Les contrats d’assurance euro-croissance offriront une rémunération unifiée aux épargnants
Si la réforme de l’épargne retraite ne satisfait guère les assureurs, celle de l’assurance vie leur semble constituer un bon compromis entre la volonté gouvernementale de favoriser l’investissement en actions et leurs contraintes. Ils se sont engagés auprès de Bruno Le Maire à relancer commercialement les contrats euro-croissance. Sur les sept principaux assureurs vie opérant en France, seul Allianz n’offre toujours pas à sa clientèle ce type de contrat.
Cette relance sera rendue possible par la «simplification drastique» évoquée par le ministre de l’Economie. De quoi s’agit-il ? Aujourd’hui, le mode de calcul des performances de ces contrats est d’une telle complexité que les taux de rémunération annuels affichés sont inexacts, de l’aveu même d’un assureur : aucun épargnant n’y a droit directement, cela dépend des conditions de souscription.
La réforme va changer cette situation.
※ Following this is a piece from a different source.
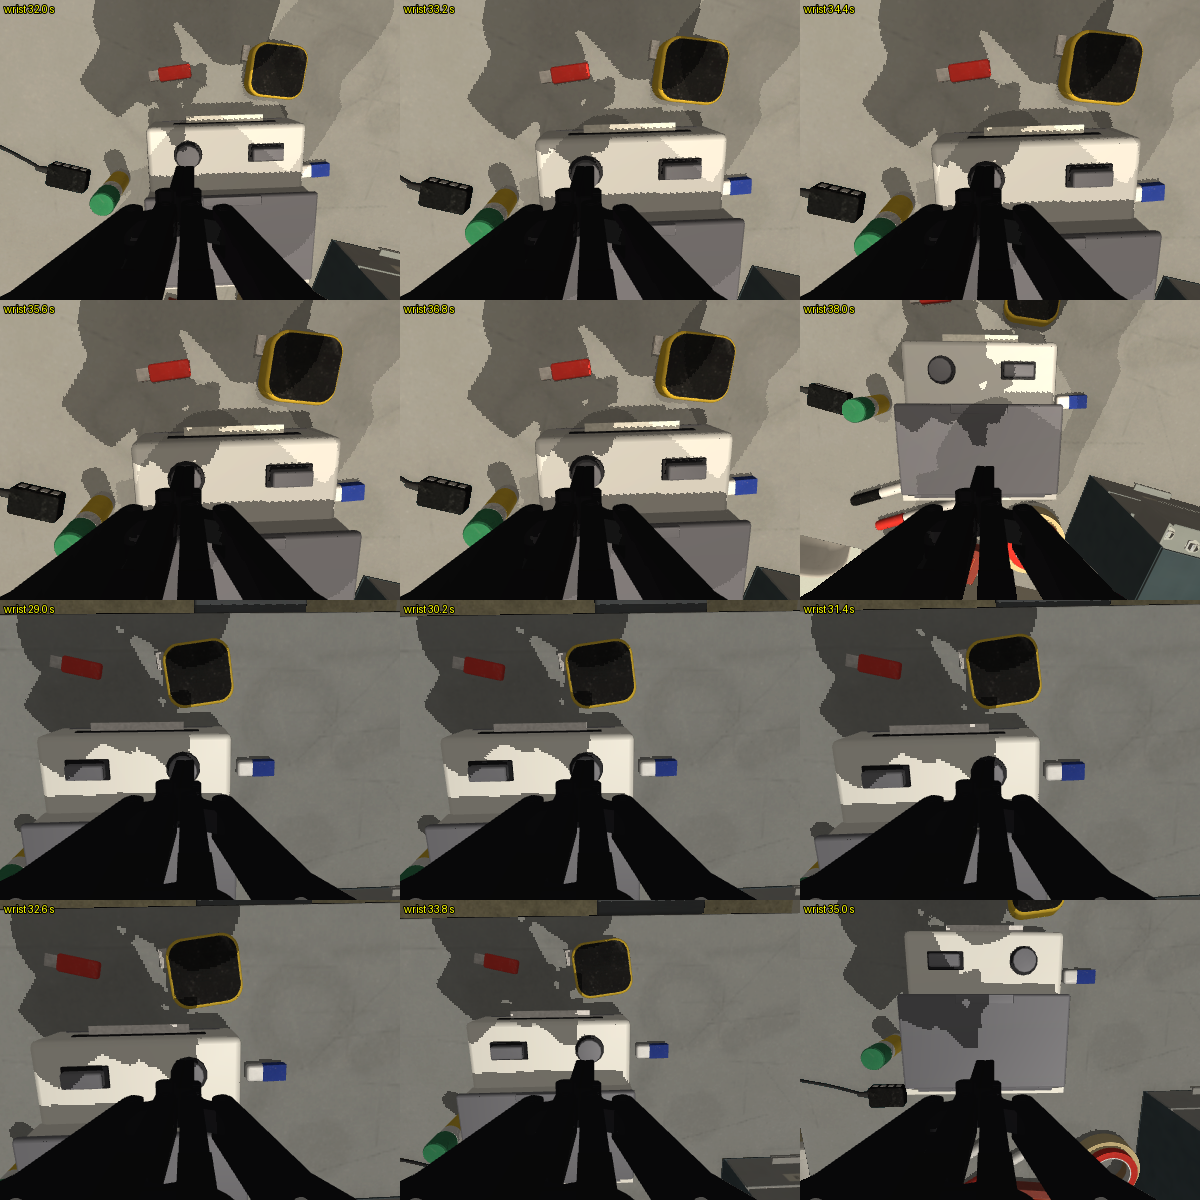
Après l’adoption de la loi Pacte, tous les souscripteurs d’un contrat euro-croissance auront droit chaque année à une rémunération égale. C’est le sens des propos de Bruno Le Maire, le 28 mars, annonçant une simplification de ces contrats et promettant qu’ils offriront «plus de lisibilité sur la performance et le rendement du produit, année après année. Ce rendement sera unifié pour tous les épargnants».
Ce sera le cas sous réserve, bien sûr, des durées d’engagement : un épargnant s’engageant pour 15 ans aura droit in fine à une rémunération supérieure à celui qui veut récupérer sa mise après 10 ans. Il ne sera plus question, en tous cas, de distinguer entre la rémunération de la poche «taux» et de celle consacrée aux actions. «On ne parlera plus de poches, tout sera mutualisé», affirme un assureur au fait du dossier. Par ailleurs, la dernière réforme de l’euro-croissance, celle du décantonnement, voulue comme provisoire, sera pérennisée. Autrement dit, les souscripteurs de ces nouveaux contrats continueront de bénéficier des plus-values acquises par le fonds général de l’assurance.
Les assureurs ont en outre eu la promesse de Bruno Le Maire d’une mise en place, en dehors de la loi – un décret suffira – de nouveaux contrats euro bonifiés. A la différence de l’euro-croissance, ces contrats offriront la garantie en capital même les premières années, mais les épargnants sortant avant 8 ans n’auront aucune participation aux bénéfices. Pour ceux qui rachètent leurs contrats après 8 ans, le gain par rapport à un fonds euros classique serait de 2 à 3%.